YOUNGSTOWN SCHOOLS Leaders report on improvement effort



The district has improved in 10 of 16 targeted academic areas, and lost ground in six.
By RON COLE
VINDICATOR EDUCATION WRITER
YOUNGSTOWN -- Two years after the city schools developed a plan to boost student achievement, progress is mixed, but school and community leaders remain upbeat that improvement will come.
"I am slightly optimistic," said Joe Mansky, business manager of Plumbers & amp; Pipefitters Local 396 and a member of the city schools' Urban Congress. "It's still early in the game."
"The structure is in place," said Edna Pincham, former city schools board member and also an Urban Congress member. "All that we really need now is for parents, administrators, community, all of us to become involved in the system."
Improvement plan progress
Mansky and Pincham were among several community members, students and educators who spoke Thursday night when the Urban Congress reported on the progress of the district's continuous improvement plan.
State Superintendent Susan Zelman was expected to attend a repeat of the presentation this morning at Choffin Career and Technical Center.

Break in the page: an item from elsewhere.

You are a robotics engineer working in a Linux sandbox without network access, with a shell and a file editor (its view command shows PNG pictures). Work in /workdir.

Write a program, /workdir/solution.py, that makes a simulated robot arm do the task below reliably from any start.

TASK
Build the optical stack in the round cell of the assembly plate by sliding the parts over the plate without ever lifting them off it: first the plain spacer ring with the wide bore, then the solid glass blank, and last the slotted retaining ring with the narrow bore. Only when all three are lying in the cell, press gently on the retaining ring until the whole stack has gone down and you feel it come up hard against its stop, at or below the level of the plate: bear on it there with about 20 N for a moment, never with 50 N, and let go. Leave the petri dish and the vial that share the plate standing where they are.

The school board approved the 277-page improvement plan two years ago as a blueprint to move the 10,200-pupil system out of academic emergency by 2006.
The Urban Congress, a group of about 100 business, labor, religious and educational leaders led by Julie Michael, Gov. Bob Taft's local representative, was formed to oversee implementation.
The plan pinpointed 16 specific academic areas for improvement. In two years, the district has shown increases in 10 of the 16, and lost ground in six, according to Ohio Department of Education records.
Pincham and Mansky said they see small yet steady progress and believe the district remains on pace to get out of academic emergency on target.
"I'm impressed with the development that has taken place," Mansky said before Thursday's meeting.
"I've always been one that was kind of skeptical of the school system in general ... but I have been duly impressed with what I have seen down there, and hopefully it's going to translate into something positive."
Mansky leads a committee charged with bringing the district's graduation rate up to the state minimum standard of 90 percent. In the last two years, the rate has dropped from 68.2 percent to 53.8 percent.
Many programs have been identified and implemented to boost the rate, he said. "But it's probably going to take another couple of years before they will show any effect," he said.
Test scores
Pincham leads a committee charged with improving the district's proficiency test scores. The school district met five of 27 minimum performance standards on the 2002 state report card, up from four standards the previous two years. Only two school districts in Ohio met fewer standards.
While the district met only five standards, Pincham noted the test scores improved in 17 areas.
She said improvement will continue to come in small increments, and she said it's vital that more parents and community members get behind the effort.
"We can plan and sit down and talk about what we need to do, but until we get people actually doing things, it will not work," Pincham said before Thursday's meeting.